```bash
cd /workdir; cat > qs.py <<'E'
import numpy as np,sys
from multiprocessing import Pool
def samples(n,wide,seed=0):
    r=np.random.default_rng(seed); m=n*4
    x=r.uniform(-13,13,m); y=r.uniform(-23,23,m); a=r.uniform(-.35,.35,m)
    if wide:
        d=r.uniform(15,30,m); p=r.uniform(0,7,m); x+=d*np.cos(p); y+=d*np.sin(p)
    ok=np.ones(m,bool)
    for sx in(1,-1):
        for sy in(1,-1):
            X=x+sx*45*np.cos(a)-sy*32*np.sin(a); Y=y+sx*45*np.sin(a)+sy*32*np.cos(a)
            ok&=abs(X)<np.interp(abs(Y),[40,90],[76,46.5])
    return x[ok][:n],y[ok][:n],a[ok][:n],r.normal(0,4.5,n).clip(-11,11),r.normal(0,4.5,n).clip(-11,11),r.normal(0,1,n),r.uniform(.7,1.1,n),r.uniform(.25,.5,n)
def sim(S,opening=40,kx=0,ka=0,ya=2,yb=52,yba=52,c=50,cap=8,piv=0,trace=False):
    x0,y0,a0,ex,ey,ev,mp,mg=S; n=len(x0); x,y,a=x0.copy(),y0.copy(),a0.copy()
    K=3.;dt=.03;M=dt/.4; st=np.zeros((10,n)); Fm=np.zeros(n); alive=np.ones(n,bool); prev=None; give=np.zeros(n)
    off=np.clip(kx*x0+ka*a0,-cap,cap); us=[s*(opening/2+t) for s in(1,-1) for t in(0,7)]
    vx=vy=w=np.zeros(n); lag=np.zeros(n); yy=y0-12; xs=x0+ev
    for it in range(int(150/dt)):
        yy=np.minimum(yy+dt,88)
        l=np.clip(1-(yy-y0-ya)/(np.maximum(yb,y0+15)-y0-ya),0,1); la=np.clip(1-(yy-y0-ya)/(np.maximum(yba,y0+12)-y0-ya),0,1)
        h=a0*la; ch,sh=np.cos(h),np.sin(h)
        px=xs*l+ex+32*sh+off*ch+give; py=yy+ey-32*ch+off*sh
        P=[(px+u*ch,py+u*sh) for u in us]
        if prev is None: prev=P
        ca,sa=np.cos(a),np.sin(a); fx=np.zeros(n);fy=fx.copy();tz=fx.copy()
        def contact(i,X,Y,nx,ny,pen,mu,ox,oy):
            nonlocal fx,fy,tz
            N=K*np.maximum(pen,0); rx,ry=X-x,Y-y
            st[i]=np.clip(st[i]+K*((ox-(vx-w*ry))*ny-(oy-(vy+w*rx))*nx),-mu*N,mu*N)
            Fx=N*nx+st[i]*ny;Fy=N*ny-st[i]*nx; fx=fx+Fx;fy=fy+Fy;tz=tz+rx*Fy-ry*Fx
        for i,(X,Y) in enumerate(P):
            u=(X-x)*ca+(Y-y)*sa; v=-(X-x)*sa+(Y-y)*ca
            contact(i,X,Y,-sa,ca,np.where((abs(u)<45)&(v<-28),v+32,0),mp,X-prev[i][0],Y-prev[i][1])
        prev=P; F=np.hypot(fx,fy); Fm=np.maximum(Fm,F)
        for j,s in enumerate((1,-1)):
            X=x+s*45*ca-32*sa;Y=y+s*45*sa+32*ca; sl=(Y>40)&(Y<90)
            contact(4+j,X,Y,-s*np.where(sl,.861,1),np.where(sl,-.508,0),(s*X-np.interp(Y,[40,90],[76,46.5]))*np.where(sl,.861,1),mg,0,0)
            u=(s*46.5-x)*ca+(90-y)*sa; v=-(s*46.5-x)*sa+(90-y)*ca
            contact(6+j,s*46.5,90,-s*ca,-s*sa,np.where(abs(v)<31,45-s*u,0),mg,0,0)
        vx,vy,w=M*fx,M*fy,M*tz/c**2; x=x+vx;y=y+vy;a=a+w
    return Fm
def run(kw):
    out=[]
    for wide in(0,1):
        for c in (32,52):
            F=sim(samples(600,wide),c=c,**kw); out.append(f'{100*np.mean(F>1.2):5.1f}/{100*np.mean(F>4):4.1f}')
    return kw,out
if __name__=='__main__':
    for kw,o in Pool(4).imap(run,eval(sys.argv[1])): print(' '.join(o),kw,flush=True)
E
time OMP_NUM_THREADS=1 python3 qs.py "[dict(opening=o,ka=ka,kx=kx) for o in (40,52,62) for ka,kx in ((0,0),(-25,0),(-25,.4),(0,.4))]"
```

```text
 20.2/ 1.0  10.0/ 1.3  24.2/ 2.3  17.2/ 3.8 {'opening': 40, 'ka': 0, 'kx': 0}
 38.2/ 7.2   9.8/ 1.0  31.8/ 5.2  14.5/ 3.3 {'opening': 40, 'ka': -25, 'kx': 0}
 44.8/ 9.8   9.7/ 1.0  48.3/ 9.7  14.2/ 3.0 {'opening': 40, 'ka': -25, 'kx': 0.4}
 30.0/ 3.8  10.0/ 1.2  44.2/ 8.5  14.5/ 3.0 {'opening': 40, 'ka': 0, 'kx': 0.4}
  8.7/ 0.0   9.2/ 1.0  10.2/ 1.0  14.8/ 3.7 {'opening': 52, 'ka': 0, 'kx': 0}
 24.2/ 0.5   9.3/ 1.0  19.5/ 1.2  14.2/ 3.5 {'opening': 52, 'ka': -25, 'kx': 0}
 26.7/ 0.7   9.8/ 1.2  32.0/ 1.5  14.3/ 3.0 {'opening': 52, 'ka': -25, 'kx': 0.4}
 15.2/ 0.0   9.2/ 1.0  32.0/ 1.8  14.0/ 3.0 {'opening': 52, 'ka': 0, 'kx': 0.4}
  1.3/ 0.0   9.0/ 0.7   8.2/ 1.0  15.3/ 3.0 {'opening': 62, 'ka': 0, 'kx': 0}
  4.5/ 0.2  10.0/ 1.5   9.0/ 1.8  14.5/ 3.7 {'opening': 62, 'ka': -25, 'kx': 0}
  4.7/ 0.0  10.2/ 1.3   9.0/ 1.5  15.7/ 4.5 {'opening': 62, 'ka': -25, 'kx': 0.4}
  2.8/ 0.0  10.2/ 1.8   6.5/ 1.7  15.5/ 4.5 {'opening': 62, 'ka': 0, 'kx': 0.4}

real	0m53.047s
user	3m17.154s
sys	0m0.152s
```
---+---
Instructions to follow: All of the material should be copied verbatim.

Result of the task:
```bash
cd /workdir; cat > qs.py <<'E'
import numpy as np,sys
from multiprocessing import Pool
def samples(n,wide,seed=0):
    r=np.random.default_rng(seed); m=n*4
    x=r.uniform(-13,13,m); y=r.uniform(-23,23,m); a=r.uniform(-.35,.35,m)
    if wide:
        d=r.uniform(15,30,m); p=r.uniform(0,7,m); x+=d*np.cos(p); y+=d*np.sin(p)
    ok=np.ones(m,bool)
    for sx in(1,-1):
        for sy in(1,-1):
            X=x+sx*45*np.cos(a)-sy*32*np.sin(a); Y=y+sx*45*np.sin(a)+sy*32*np.cos(a)
            ok&=abs(X)<np.interp(abs(Y),[40,90],[76,46.5])
    return x[ok][:n],y[ok][:n],a[ok][:n],r.normal(0,4.5,n).clip(-11,11),r.normal(0,4.5,n).clip(-11,11),r.normal(0,1,n),r.uniform(.7,1.1,n),r.uniform(.25,.5,n)
def sim(S,opening=40,kx=0,ka=0,ya=2,yb=52,yba=52,c=50,cap=8,piv=0,trace=False):
    x0,y0,a0,ex,ey,ev,mp,mg=S; n=len(x0); x,y,a=x0.copy(),y0.copy(),a0.copy()
    K=3.;dt=.03;M=dt/.4; st=np.zeros((10,n)); Fm=np.zeros(n); alive=np.ones(n,bool); prev=None; give=np.zeros(n)
    off=np.clip(kx*x0+ka*a0,-cap,cap); us=[s*(opening/2+t) for s in(1,-1) for t in(0,7)]
    vx=vy=w=np.zeros(n); lag=np.zeros(n); yy=y0-12; xs=x0+ev
    for it in range(int(150/dt)):
        yy=np.minimum(yy+dt,88)
        l=np.clip(1-(yy-y0-ya)/(np.maximum(yb,y0+15)-y0-ya),0,1); la=np.clip(1-(yy-y0-ya)/(np.maximum(yba,y0+12)-y0-ya),0,1)
        h=a0*la; ch,sh=np.cos(h),np.sin(h)
        px=xs*l+ex+32*sh+off*ch+give; py=yy+ey-32*ch+off*sh
        P=[(px+u*ch,py+u*sh) for u in us]
        if prev is None: prev=P
        ca,sa=np.cos(a),np.sin(a); fx=np.zeros(n);fy=fx.copy();tz=fx.copy()
        def contact(i,X,Y,nx,ny,pen,mu,ox,oy):
            nonlocal fx,fy,tz
            N=K*np.maximum(pen,0); rx,ry=X-x,Y-y
            st[i]=np.clip(st[i]+K*((ox-(vx-w*ry))*ny-(oy-(vy+w*rx))*nx),-mu*N,mu*N)
            Fx=N*nx+st[i]*ny;Fy=N*ny-st[i]*nx; fx=fx+Fx;fy=fy+Fy;tz=tz+rx*Fy-ry*Fx
        for i,(X,Y) in enumerate(P):
            u=(X-x)*ca+(Y-y)*sa; v=-(X-x)*sa+(Y-y)*ca
            contact(i,X,Y,-sa,ca,np.where((abs(u)<45)&(v<-28),v+32,0),mp,X-prev[i][0],Y-prev[i][1])
        prev=P; F=np.hypot(fx,fy); Fm=np.maximum(Fm,F)
        for j,s in enumerate((1,-1)):
            X=x+s*45*ca-32*sa;Y=y+s*45*sa+32*ca; sl=(Y>40)&(Y<90)
            contact(4+j,X,Y,-s*np.where(sl,.861,1),np.where(sl,-.508,0),(s*X-np.interp(Y,[40,90],[76,46.5]))*np.where(sl,.861,1),mg,0,0)
            u=(s*46.5-x)*ca+(90-y)*sa; v=-(s*46.5-x)*sa+(90-y)*ca
            contact(6+j,s*46.5,90,-s*ca,-s*sa,np.where(abs(v)<31,45-s*u,0),mg,0,0)
        vx,vy,w=M*fx,M*fy,M*tz/c**2; x=x+vx;y=y+vy;a=a+w
    return Fm
def run(kw):
    out=[]
    for wide in(0,1):
        for c in (32,52):
            F=sim(samples(600,wide),c=c,**kw); out.append(f'{100*np.mean(F>1.2):5.1f}/{100*np.mean(F>4):4.1f}')
    return kw,out
if __name__=='__main__':
    for kw,o in Pool(4).imap(run,eval(sys.argv[1])): print(' '.join(o),kw,flush=True)
E
time OMP_NUM_THREADS=1 python3 qs.py "[dict(opening=o,ka=ka,kx=kx) for o in (40,52,62) for ka,kx in ((0,0),(-25,0),(-25,.4),(0,.4))]"
```

```text
 20.2/ 1.0  10.0/ 1.3  24.2/ 2.3  17.2/ 3.8 {'opening': 40, 'ka': 0, 'kx': 0}
 38.2/ 7.2   9.8/ 1.0  31.8/ 5.2  14.5/ 3.3 {'opening': 40, 'ka': -25, 'kx': 0}
 44.8/ 9.8   9.7/ 1.0  48.3/ 9.7  14.2/ 3.0 {'opening': 40, 'ka': -25, 'kx': 0.4}
 30.0/ 3.8  10.0/ 1.2  44.2/ 8.5  14.5/ 3.0 {'opening': 40, 'ka': 0, 'kx': 0.4}
  8.7/ 0.0   9.2/ 1.0  10.2/ 1.0  14.8/ 3.7 {'opening': 52, 'ka': 0, 'kx': 0}
 24.2/ 0.5   9.3/ 1.0  19.5/ 1.2  14.2/ 3.5 {'opening': 52, 'ka': -25, 'kx': 0}
 26.7/ 0.7   9.8/ 1.2  32.0/ 1.5  14.3/ 3.0 {'opening': 52, 'ka': -25, 'kx': 0.4}
 15.2/ 0.0   9.2/ 1.0  32.0/ 1.8  14.0/ 3.0 {'opening': 52, 'ka': 0, 'kx': 0.4}
  1.3/ 0.0   9.0/ 0.7   8.2/ 1.0  15.3/ 3.0 {'opening': 62, 'ka': 0, 'kx': 0}
  4.5/ 0.2  10.0/ 1.5   9.0/ 1.8  14.5/ 3.7 {'opening': 62, 'ka': -25, 'kx': 0}
  4.7/ 0.0  10.2/ 1.3   9.0/ 1.5  15.7/ 4.5 {'opening': 62, 'ka': -25, 'kx': 0.4}
  2.8/ 0.0  10.2/ 1.8   6.5/ 1.7  15.5/ 4.5 {'opening': 62, 'ka': 0, 'kx': 0.4}

real	0m53.047s
user	3m17.154s
sys	0m0.152s
```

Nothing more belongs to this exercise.